Pre-Market Clearance Required for Colors

As the cosmetic industry entered the 1960s, it faced new regulations on color additives. Public policy debate had turned to the regulation of color additives soon after the passage of the Food Additive Amendments of 1958.

After extensive and spirited hearings focusing primarily on the Delaney clause, the Color Additive Amendments to the Food, Drug, and Cosmetic Act became law in July 1960.

These amendments included the Delaney clause and required pre-market clearance of all color additives used in food, drugs and cosmetics. Under the terms of the statute, the burden of demonstrating the safety of both coal-tar and non-coal tar colors fell to the industry.

All colors that were "commercially established" at the time of the passage of the Color Additive Amendments were provisionally listed for two and one-half years. After this period, FDA had the discretionary authority to continue the provisional listing if testing of a color's safety was being carried out in good faith.

Because of the costs involved in undertaking such a process, the industry was forced to forego testing on certain colors that were deemed expendable to the industry.
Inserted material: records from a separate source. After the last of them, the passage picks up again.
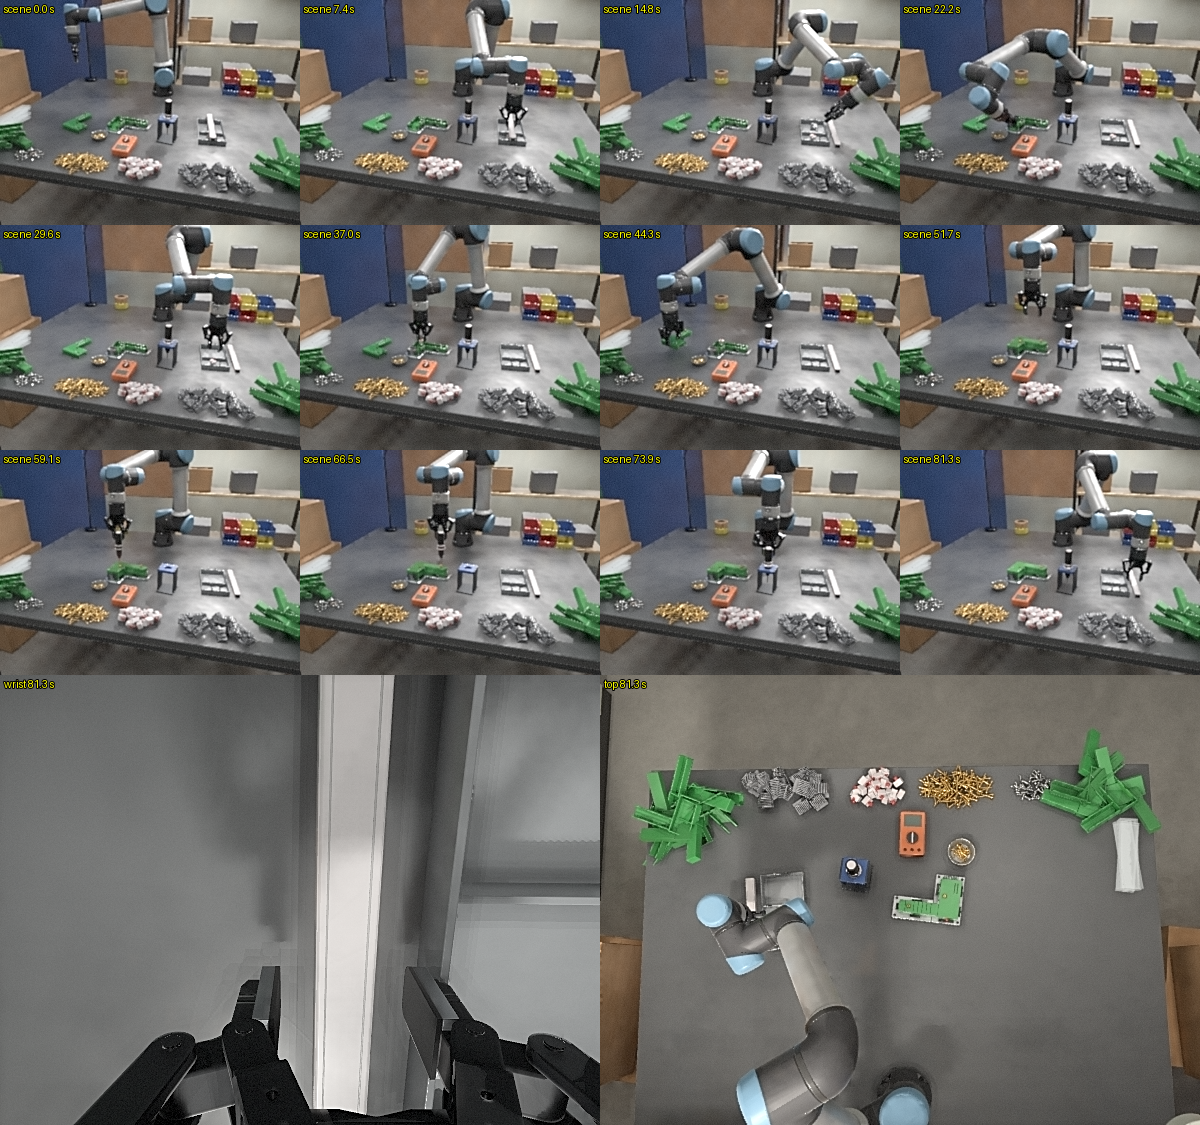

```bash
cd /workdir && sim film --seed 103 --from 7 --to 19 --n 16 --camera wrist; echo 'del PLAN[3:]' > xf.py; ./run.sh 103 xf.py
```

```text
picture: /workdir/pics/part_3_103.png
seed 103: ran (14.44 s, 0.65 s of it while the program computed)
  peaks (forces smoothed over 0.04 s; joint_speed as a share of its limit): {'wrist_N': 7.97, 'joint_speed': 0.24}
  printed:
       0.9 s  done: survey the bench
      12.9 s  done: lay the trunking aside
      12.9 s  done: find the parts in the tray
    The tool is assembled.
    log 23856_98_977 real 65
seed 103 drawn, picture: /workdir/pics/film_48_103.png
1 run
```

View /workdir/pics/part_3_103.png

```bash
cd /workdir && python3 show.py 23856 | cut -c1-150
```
The Toilet Goods Association (TGA) polled its members to determine which colors to include in the testing. It then established a program to employ an independent testing laboratory that would be funded on a voluntary basis by the industry based on certified color poundage used.

The Association also established a Color Committee to develop the specifics of the program and to report recommendations to the TGA Board of Directors. The Committee divided the colors into five groups, each one to be tested by a different laboratory.

In subsequent years, the Association clashed with the FDA over the latter's interpretation of the 1960 amendments. The FDA maintained that the amendments provided it with the authority to approve any product that contained any of the provisionally listed colors prior to its release in the market.

In 1965, the Association filed suit against the FDA over this issue. TGA's position was ultimately upheld by the U.S. Supreme Court in 1970.